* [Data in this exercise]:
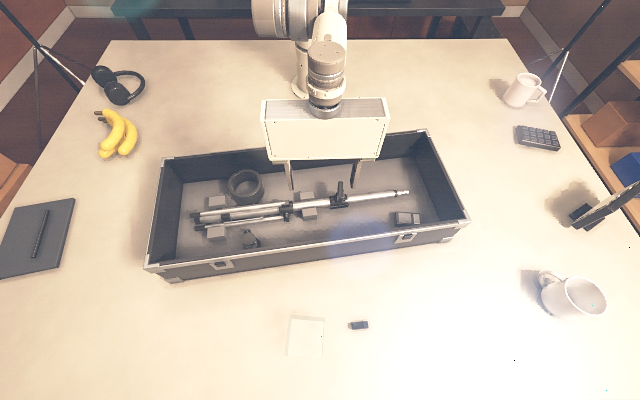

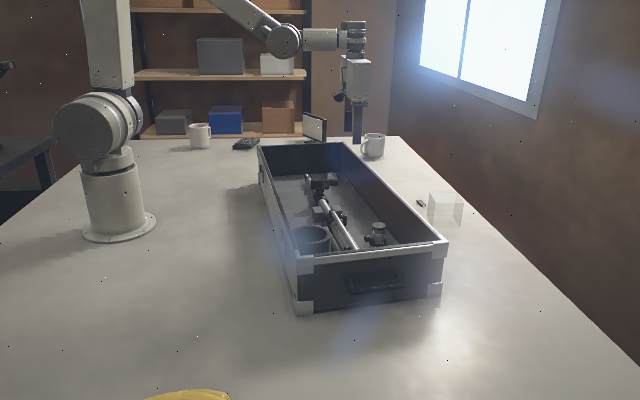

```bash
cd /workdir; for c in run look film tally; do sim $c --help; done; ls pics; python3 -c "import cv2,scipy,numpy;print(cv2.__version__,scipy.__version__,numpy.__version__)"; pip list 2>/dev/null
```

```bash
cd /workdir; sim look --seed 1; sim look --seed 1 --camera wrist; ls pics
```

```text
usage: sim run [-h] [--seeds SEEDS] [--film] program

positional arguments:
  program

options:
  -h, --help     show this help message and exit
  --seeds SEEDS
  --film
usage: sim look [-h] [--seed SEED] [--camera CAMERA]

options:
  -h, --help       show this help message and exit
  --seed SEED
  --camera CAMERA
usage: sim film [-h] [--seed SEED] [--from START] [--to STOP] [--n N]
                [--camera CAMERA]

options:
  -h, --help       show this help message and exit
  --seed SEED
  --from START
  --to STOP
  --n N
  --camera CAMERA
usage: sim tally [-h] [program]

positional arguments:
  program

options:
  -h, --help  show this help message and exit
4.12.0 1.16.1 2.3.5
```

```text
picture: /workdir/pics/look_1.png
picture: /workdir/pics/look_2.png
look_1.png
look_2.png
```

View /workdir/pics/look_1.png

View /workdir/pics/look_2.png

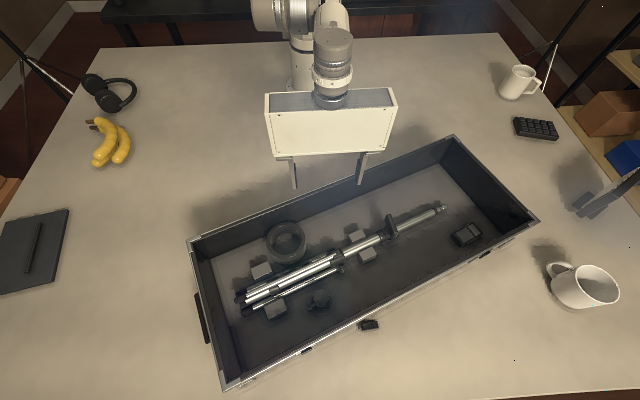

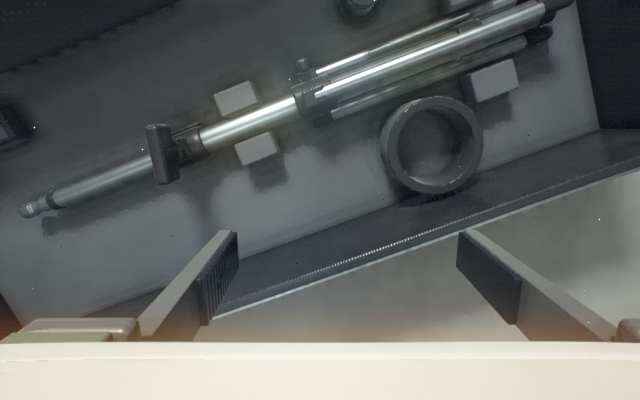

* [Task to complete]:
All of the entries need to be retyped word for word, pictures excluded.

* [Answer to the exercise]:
```bash
cd /workdir; for c in run look film tally; do sim $c --help; done; ls pics; python3 -c "import cv2,scipy,numpy;print(cv2.__version__,scipy.__version__,numpy.__version__)"; pip list 2>/dev/null
```

```bash
cd /workdir; sim look --seed 1; sim look --seed 1 --camera wrist; ls pics
```

```text
usage: sim run [-h] [--seeds SEEDS] [--film] program

positional arguments:
  program

options:
  -h, --help     show this help message and exit
  --seeds SEEDS
  --film
usage: sim look [-h] [--seed SEED] [--camera CAMERA]

options:
  -h, --help       show this help message and exit
  --seed SEED
  --camera CAMERA
usage: sim film [-h] [--seed SEED] [--from START] [--to STOP] [--n N]
                [--camera CAMERA]

options:
  -h, --help       show this help message and exit
  --seed SEED
  --from START
  --to STOP
  --n N
  --camera CAMERA
usage: sim tally [-h] [program]

positional arguments:
  program

options:
  -h, --help  show this help message and exit
4.12.0 1.16.1 2.3.5
```

```text
picture: /workdir/pics/look_1.png
picture: /workdir/pics/look_2.png
look_1.png
look_2.png
```

View /workdir/pics/look_1.png

View /workdir/pics/look_2.png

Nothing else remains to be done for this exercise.